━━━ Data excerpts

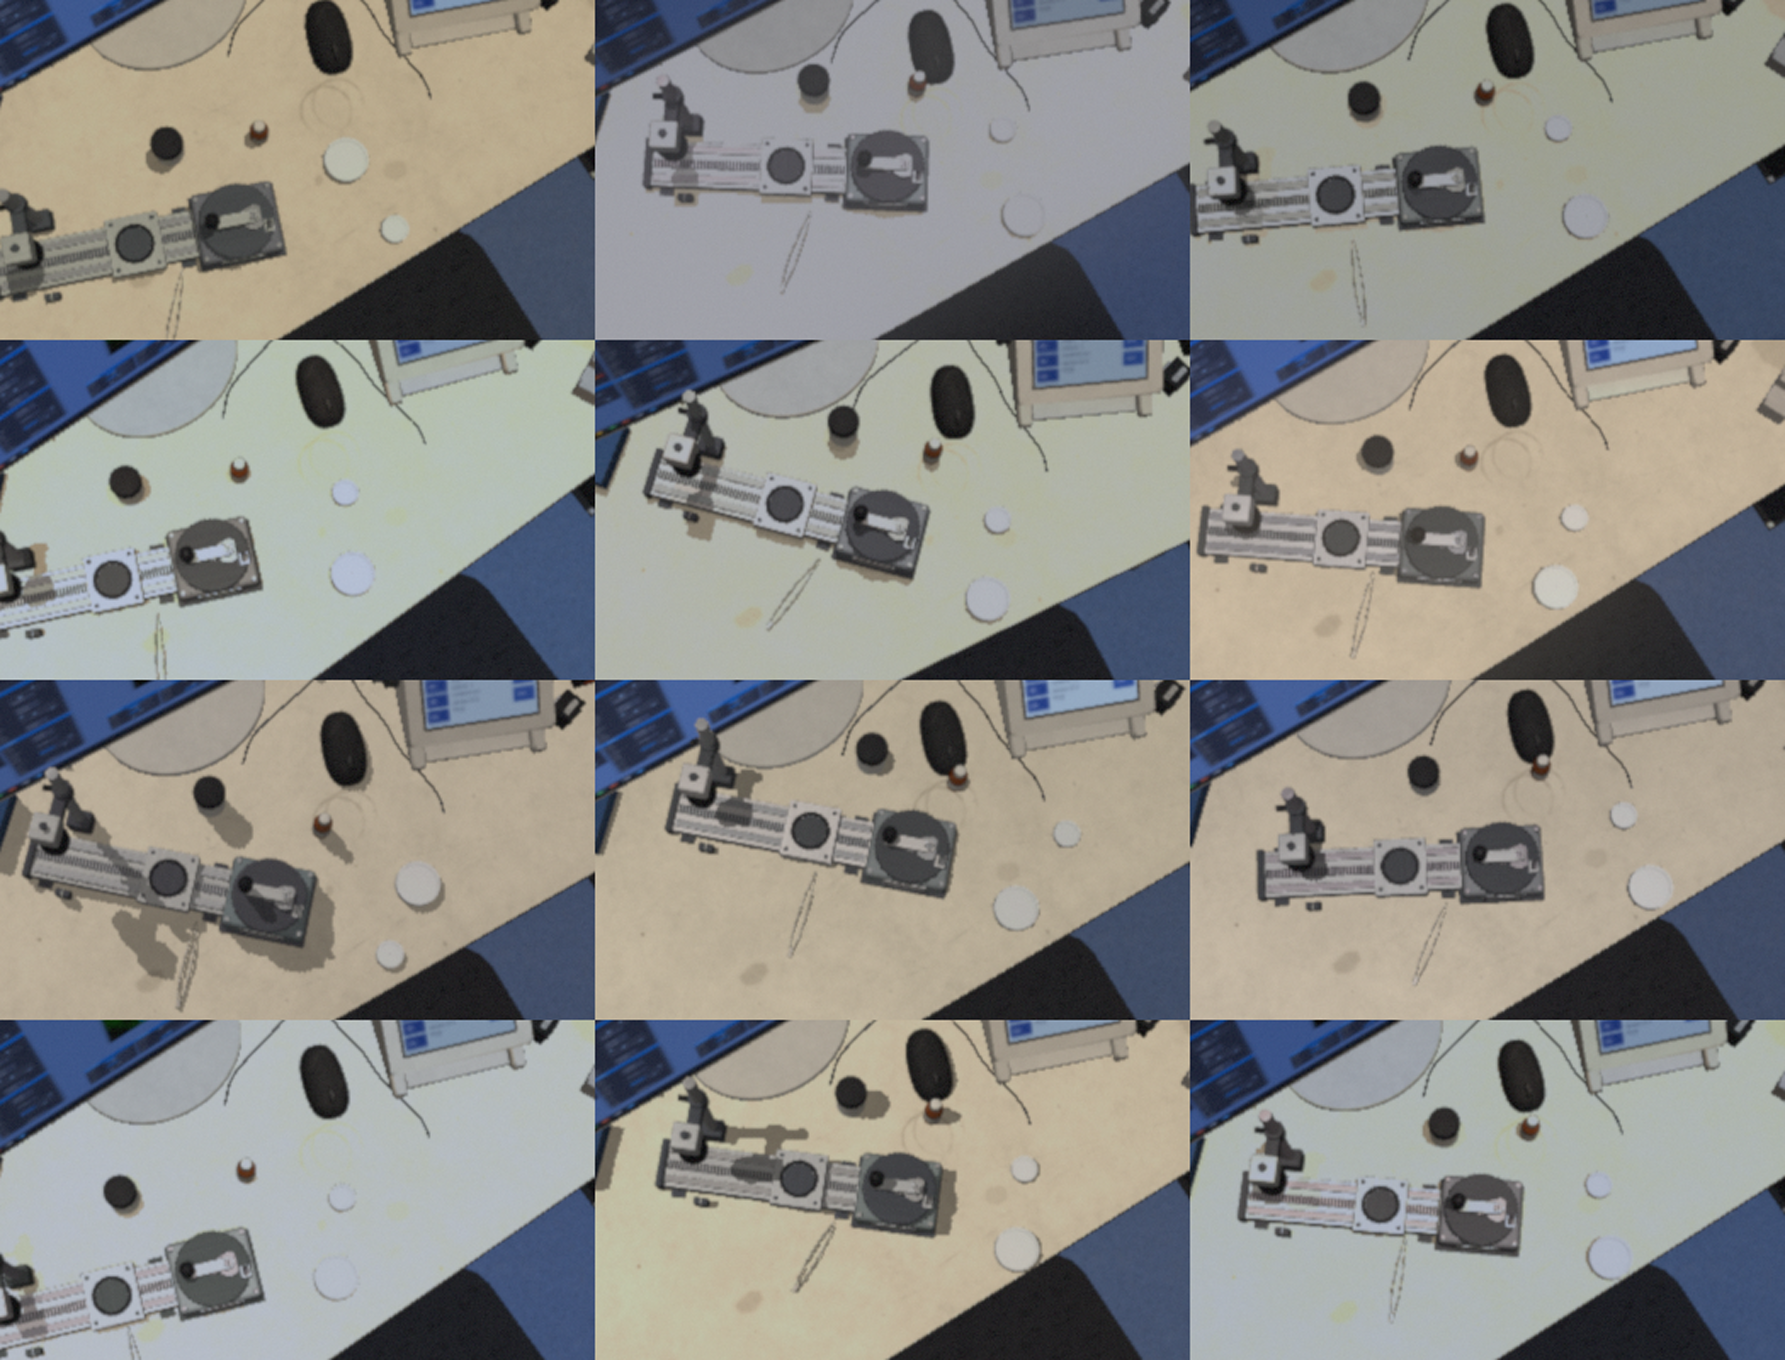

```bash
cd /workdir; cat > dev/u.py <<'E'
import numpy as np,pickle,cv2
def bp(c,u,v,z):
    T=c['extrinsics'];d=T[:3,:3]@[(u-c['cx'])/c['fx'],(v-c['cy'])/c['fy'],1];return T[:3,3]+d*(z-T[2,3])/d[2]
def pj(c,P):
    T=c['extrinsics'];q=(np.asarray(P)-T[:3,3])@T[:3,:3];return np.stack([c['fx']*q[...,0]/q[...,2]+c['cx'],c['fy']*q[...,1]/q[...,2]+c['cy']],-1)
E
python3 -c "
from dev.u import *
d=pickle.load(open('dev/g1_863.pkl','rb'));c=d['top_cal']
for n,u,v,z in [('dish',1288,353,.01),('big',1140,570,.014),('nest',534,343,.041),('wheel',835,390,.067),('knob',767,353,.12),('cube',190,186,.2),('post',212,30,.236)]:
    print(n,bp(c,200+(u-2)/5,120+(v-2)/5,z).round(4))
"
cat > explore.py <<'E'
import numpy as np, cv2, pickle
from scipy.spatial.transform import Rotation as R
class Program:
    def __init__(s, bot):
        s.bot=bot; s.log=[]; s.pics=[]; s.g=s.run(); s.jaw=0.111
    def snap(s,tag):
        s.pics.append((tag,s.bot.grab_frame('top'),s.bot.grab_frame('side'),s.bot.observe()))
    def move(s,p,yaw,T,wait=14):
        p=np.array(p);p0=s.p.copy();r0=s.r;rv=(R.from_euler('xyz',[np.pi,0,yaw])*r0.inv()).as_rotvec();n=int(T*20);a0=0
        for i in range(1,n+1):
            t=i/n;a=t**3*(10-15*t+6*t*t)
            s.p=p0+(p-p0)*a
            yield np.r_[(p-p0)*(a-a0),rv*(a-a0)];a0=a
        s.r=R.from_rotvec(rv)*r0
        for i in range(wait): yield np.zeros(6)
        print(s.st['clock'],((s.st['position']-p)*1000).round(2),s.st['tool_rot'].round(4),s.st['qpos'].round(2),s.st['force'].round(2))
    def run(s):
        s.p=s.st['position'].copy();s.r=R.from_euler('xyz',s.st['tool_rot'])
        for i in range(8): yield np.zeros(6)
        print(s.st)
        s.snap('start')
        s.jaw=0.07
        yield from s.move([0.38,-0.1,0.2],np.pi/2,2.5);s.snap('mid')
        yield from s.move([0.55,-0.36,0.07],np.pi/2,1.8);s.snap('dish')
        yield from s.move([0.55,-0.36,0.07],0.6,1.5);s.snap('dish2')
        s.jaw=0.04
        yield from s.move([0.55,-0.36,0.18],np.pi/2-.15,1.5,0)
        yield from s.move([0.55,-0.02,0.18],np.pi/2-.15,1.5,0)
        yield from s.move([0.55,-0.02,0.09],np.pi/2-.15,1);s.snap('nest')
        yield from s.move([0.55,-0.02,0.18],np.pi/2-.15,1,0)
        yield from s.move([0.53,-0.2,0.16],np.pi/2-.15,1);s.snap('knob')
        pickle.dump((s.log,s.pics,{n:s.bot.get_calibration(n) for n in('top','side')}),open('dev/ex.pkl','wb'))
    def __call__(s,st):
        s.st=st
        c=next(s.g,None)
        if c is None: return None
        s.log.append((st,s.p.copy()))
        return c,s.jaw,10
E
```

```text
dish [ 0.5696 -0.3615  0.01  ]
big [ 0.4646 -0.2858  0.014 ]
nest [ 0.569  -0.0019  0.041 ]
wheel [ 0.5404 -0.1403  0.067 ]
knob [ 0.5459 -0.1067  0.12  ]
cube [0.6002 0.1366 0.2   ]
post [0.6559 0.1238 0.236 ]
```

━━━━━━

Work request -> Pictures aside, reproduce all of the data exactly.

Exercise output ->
```bash
cd /workdir; cat > dev/u.py <<'E'
import numpy as np,pickle,cv2
def bp(c,u,v,z):
    T=c['extrinsics'];d=T[:3,:3]@[(u-c['cx'])/c['fx'],(v-c['cy'])/c['fy'],1];return T[:3,3]+d*(z-T[2,3])/d[2]
def pj(c,P):
    T=c['extrinsics'];q=(np.asarray(P)-T[:3,3])@T[:3,:3];return np.stack([c['fx']*q[...,0]/q[...,2]+c['cx'],c['fy']*q[...,1]/q[...,2]+c['cy']],-1)
E
python3 -c "
from dev.u import *
d=pickle.load(open('dev/g1_863.pkl','rb'));c=d['top_cal']
for n,u,v,z in [('dish',1288,353,.01),('big',1140,570,.014),('nest',534,343,.041),('wheel',835,390,.067),('knob',767,353,.12),('cube',190,186,.2),('post',212,30,.236)]:
    print(n,bp(c,200+(u-2)/5,120+(v-2)/5,z).round(4))
"
cat > explore.py <<'E'
import numpy as np, cv2, pickle
from scipy.spatial.transform import Rotation as R
class Program:
    def __init__(s, bot):
        s.bot=bot; s.log=[]; s.pics=[]; s.g=s.run(); s.jaw=0.111
    def snap(s,tag):
        s.pics.append((tag,s.bot.grab_frame('top'),s.bot.grab_frame('side'),s.bot.observe()))
    def move(s,p,yaw,T,wait=14):
        p=np.array(p);p0=s.p.copy();r0=s.r;rv=(R.from_euler('xyz',[np.pi,0,yaw])*r0.inv()).as_rotvec();n=int(T*20);a0=0
        for i in range(1,n+1):
            t=i/n;a=t**3*(10-15*t+6*t*t)
            s.p=p0+(p-p0)*a
            yield np.r_[(p-p0)*(a-a0),rv*(a-a0)];a0=a
        s.r=R.from_rotvec(rv)*r0
        for i in range(wait): yield np.zeros(6)
        print(s.st['clock'],((s.st['position']-p)*1000).round(2),s.st['tool_rot'].round(4),s.st['qpos'].round(2),s.st['force'].round(2))
    def run(s):
        s.p=s.st['position'].copy();s.r=R.from_euler('xyz',s.st['tool_rot'])
        for i in range(8): yield np.zeros(6)
        print(s.st)
        s.snap('start')
        s.jaw=0.07
        yield from s.move([0.38,-0.1,0.2],np.pi/2,2.5);s.snap('mid')
        yield from s.move([0.55,-0.36,0.07],np.pi/2,1.8);s.snap('dish')
        yield from s.move([0.55,-0.36,0.07],0.6,1.5);s.snap('dish2')
        s.jaw=0.04
        yield from s.move([0.55,-0.36,0.18],np.pi/2-.15,1.5,0)
        yield from s.move([0.55,-0.02,0.18],np.pi/2-.15,1.5,0)
        yield from s.move([0.55,-0.02,0.09],np.pi/2-.15,1);s.snap('nest')
        yield from s.move([0.55,-0.02,0.18],np.pi/2-.15,1,0)
        yield from s.move([0.53,-0.2,0.16],np.pi/2-.15,1);s.snap('knob')
        pickle.dump((s.log,s.pics,{n:s.bot.get_calibration(n) for n in('top','side')}),open('dev/ex.pkl','wb'))
    def __call__(s,st):
        s.st=st
        c=next(s.g,None)
        if c is None: return None
        s.log.append((st,s.p.copy()))
        return c,s.jaw,10
E
```

```text
dish [ 0.5696 -0.3615  0.01  ]
big [ 0.4646 -0.2858  0.014 ]
nest [ 0.569  -0.0019  0.041 ]
wheel [ 0.5404 -0.1403  0.067 ]
knob [ 0.5459 -0.1067  0.12  ]
cube [0.6002 0.1366 0.2   ]
post [0.6559 0.1238 0.236 ]
```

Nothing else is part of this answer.